Retail revenue rose 52% to £587.3m in the third quarter (which ended on 30 August 2020). The group also said the customer reaction to the switch over to Marks & Spencer products on 1 September has been positive.
The improved trading, and positive effect increased sales have on margins means Ocado expects full year cash profits (EBITDA) of "at least" £40m.
The shares rose 7.0% following the announcement.
Coronavirus has accelerated the shift to online shopping. This benefits Ocado, not least because increased retail sales means the group expects to leave loss-making territory this year.
That's because increased trading means margins are looking brighter. As more orders rattle through Ocado's expensive robotic warehouses, its infrastructure enjoys operational leverage as each extra sale doesn't cost a lot and can drop through to profit. But investors shouldn't be blindsided by this - profits are still going to be pretty thin on the ground.
And in reality the headline act is still the Solutions business.
After selling half the retail business to M&S, this department holds the key to future growth. It charges retailers to use Ocado's robotic systems. Hundreds of thousands of orders are processed each week, with the help of automated 'bots' scurrying around the trademarked grid systems.

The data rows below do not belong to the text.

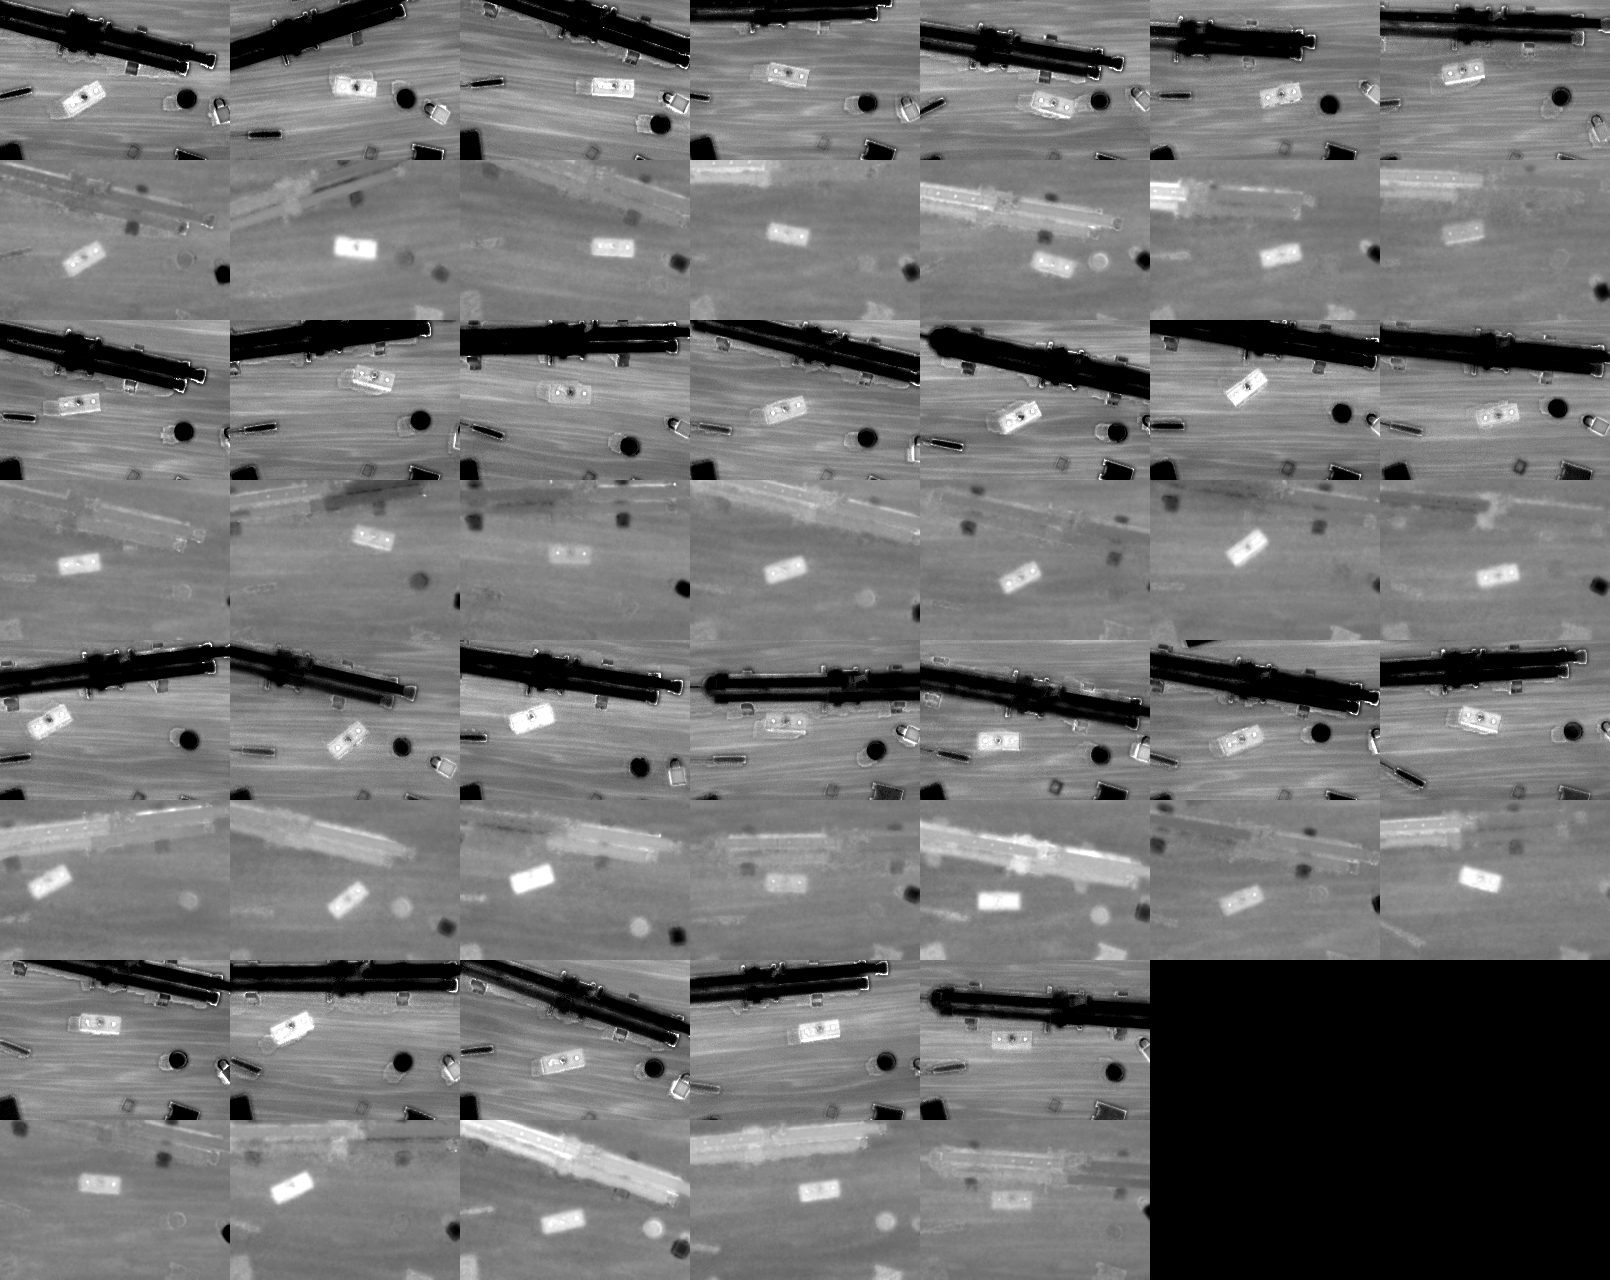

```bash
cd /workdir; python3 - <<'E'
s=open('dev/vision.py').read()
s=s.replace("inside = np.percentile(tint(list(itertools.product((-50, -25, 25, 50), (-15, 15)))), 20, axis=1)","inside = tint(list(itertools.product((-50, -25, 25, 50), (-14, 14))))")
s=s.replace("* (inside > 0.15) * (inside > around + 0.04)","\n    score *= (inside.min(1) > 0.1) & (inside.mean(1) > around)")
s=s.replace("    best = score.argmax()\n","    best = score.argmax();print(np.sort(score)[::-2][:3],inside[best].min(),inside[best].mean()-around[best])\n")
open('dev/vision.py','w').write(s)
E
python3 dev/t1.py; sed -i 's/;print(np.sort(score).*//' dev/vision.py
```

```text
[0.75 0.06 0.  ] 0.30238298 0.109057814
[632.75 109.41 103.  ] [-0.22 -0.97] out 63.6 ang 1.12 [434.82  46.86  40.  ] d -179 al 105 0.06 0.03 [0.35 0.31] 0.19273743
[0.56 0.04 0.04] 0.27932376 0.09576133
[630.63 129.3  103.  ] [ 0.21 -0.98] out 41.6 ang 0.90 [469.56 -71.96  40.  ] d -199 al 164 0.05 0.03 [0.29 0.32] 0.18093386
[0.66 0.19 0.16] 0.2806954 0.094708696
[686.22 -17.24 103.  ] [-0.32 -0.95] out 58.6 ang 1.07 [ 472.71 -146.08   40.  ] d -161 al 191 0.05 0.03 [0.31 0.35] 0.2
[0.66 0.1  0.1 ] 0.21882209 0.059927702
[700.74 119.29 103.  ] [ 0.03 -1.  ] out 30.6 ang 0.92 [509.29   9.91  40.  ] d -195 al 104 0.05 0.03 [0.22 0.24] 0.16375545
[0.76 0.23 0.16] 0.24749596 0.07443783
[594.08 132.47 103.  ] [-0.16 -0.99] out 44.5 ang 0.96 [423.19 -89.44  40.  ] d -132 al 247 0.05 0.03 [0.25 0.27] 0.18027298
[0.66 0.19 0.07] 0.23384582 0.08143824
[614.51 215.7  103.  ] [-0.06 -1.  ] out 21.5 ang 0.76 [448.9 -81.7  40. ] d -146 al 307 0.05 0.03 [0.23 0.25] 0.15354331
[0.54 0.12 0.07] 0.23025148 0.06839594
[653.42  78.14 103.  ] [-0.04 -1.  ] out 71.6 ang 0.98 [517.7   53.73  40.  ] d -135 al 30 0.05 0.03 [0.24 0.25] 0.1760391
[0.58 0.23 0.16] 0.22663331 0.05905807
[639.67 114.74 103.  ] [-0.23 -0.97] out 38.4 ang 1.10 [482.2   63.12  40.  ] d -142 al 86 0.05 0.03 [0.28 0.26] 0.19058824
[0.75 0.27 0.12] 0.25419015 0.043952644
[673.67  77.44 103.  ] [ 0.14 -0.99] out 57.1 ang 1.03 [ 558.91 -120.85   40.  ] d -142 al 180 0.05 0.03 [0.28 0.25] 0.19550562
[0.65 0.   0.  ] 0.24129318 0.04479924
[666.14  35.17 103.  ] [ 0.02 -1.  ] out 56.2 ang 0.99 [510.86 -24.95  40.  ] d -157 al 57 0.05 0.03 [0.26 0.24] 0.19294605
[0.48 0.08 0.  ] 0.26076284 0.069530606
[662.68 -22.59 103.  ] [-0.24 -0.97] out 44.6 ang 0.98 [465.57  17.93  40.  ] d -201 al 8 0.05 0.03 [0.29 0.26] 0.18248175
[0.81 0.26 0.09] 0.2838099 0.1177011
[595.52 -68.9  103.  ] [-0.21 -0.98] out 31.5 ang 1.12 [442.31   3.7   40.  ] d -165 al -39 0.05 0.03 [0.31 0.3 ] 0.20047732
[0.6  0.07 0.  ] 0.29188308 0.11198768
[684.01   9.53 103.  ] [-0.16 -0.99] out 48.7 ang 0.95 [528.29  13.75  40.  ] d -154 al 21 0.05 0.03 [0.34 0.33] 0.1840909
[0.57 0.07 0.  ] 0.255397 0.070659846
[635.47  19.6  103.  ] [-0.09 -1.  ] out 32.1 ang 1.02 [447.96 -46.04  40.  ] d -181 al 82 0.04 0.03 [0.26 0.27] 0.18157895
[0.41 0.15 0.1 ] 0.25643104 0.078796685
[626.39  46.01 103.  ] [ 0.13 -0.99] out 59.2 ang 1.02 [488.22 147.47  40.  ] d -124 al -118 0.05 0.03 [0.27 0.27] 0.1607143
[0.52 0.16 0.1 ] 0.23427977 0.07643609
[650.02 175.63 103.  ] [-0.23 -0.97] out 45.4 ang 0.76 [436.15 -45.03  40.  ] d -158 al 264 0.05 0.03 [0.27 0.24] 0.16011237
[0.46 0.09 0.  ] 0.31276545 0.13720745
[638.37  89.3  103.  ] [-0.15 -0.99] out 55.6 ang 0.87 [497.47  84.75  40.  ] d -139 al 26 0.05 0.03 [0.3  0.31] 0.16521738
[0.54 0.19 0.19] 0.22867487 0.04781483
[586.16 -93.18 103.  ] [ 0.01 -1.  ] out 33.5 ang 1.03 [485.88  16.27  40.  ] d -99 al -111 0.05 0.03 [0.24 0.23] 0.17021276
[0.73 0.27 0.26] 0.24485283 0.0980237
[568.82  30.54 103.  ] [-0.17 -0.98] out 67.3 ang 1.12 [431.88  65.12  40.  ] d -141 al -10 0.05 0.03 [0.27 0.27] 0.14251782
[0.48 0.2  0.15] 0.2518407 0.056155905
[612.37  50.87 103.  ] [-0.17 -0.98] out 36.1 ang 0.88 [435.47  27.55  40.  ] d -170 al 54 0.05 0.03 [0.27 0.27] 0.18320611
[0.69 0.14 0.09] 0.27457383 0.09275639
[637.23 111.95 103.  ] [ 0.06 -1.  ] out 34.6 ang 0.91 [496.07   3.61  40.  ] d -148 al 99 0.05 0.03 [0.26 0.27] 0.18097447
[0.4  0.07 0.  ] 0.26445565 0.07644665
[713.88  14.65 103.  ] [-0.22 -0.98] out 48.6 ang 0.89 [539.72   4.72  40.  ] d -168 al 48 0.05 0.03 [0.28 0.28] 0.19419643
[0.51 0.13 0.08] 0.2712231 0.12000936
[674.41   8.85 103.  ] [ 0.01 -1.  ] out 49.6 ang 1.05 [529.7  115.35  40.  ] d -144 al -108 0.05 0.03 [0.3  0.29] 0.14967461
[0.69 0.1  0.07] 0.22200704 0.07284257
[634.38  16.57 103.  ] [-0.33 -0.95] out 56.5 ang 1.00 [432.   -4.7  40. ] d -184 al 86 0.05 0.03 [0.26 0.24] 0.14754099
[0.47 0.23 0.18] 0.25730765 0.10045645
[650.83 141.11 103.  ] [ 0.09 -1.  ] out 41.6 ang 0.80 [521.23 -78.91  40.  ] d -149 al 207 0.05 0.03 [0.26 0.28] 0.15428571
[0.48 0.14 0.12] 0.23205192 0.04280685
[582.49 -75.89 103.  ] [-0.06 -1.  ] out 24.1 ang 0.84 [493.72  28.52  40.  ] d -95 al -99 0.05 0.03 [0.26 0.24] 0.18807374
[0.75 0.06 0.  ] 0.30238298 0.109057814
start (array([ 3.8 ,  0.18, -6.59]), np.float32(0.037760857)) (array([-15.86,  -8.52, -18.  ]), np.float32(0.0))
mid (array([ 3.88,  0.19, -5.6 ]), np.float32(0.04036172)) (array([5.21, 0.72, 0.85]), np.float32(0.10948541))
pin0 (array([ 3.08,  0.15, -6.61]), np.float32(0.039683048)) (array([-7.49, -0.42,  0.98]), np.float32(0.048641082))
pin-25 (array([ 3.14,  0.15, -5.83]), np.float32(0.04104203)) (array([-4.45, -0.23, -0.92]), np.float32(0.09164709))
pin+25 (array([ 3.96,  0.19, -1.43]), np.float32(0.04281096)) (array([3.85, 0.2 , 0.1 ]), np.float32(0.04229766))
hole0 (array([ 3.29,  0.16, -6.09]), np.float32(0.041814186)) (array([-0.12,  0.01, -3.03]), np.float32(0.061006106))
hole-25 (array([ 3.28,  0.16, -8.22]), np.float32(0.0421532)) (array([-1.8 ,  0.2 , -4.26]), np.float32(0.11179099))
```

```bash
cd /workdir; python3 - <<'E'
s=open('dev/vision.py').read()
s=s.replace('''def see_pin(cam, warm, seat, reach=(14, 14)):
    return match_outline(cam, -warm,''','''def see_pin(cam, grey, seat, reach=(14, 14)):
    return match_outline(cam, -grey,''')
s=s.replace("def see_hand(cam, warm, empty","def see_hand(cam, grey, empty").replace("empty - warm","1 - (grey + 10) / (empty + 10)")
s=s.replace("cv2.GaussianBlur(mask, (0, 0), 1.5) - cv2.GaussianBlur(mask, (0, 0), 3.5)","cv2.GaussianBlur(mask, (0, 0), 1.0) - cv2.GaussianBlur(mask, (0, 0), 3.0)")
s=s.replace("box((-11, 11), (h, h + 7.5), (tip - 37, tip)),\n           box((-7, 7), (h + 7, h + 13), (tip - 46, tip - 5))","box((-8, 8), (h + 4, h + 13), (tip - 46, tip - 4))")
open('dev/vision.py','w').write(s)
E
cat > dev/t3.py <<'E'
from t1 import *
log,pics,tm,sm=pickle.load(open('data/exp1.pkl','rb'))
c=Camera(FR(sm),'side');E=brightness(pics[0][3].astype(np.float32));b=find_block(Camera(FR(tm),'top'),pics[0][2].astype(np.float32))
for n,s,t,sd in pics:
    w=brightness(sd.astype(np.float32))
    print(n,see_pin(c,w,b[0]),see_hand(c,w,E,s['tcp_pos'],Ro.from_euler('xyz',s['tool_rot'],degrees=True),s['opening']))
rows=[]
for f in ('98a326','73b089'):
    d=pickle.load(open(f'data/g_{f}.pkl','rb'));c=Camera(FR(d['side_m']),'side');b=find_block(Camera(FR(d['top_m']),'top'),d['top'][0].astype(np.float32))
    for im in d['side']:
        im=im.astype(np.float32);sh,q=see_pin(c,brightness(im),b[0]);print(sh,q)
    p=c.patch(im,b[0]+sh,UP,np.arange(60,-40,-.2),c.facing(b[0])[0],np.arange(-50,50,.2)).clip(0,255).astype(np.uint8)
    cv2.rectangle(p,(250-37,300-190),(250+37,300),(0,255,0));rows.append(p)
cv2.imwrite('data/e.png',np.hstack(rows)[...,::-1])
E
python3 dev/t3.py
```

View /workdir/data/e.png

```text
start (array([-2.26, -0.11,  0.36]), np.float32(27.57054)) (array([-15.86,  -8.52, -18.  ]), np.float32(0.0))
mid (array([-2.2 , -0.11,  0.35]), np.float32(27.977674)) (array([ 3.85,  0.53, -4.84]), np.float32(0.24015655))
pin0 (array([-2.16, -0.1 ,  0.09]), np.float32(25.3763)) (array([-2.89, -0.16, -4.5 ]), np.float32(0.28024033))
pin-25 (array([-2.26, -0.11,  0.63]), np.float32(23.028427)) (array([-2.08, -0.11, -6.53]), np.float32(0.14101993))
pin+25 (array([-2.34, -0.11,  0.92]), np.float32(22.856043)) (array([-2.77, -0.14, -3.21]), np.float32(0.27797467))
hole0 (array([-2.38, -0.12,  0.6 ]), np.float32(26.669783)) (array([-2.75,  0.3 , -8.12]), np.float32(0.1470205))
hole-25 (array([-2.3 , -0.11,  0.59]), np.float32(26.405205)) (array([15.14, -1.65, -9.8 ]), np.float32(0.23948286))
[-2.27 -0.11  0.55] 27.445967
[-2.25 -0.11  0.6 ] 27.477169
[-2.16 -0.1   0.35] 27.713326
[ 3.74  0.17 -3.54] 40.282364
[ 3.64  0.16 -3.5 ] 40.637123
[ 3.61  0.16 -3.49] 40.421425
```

Coronavirus is likely to have created a permanent increase in demand for online groceries. In theory that means Ocado will be able to unearth a higher number of potential partners and strike more deals as grocers look to increase their online capacity. But it's not a home-run just yet.
Ocado is having to stump up hundreds of millions to fund a lot of the Customer Fulfilment Centres itself - a far cry from the capital-light tech business investors had once expected.
The Solutions division continues to burn through cash at a heady rate. That isn't likely to change for some time. In fact it's pretty hard to know when this will change, because the centres are long term investments. So while landing the deals is key, it'll be years before we know if they'll pay off.
In terms of liquidity we don't have any immediate concerns, with access to over £2bn in gross cash sitting on the balance sheet at the last count. We don't doubt that Ocado has a great product, and it's well placed to capture a shift to online shopping. But it's crucial the expected wave of new deals comes to fruition. If things don't go to plan it's going to be a while before Ocado can ask investors to open their wallets again.
It's important to take Ocado's valuation into account too. Its thin profits makes it harder to value than a more traditional company. Looking on a purely sales basis, the shares change hands for over three times more than the ten year average. That means if the Solutions business falters, so could the share price.
Ocado key facts
- Price/Sales ratio: 7.2
- 10 year average Price/Sales ratio: 2.2
- Prospective yield: 0.0%
Please remember yields are variable and not a reliable indicator of future income. Keep in mind key figures shouldn't be looked at on their own - it's important to understand the big picture.
Third quarter trading details
The improved retail revenue reflects increased demand for online groceries and the positive effect of last year's weaker Q3 sales. Order sizes are continuing to normalise following the peaks seen in lockdowns, but are still higher than pre-crisis levels.
The average number of orders per week rose 9.6% to 345,000 and the average order size was £141.
The Marks & Spencer launch increased the average number of items per basket by five, and the weighting of M&S products compared to Ocado items is higher than the preceding retail partner, Waitrose.
Ocado is on track to increase capacity by 40% through to 2021.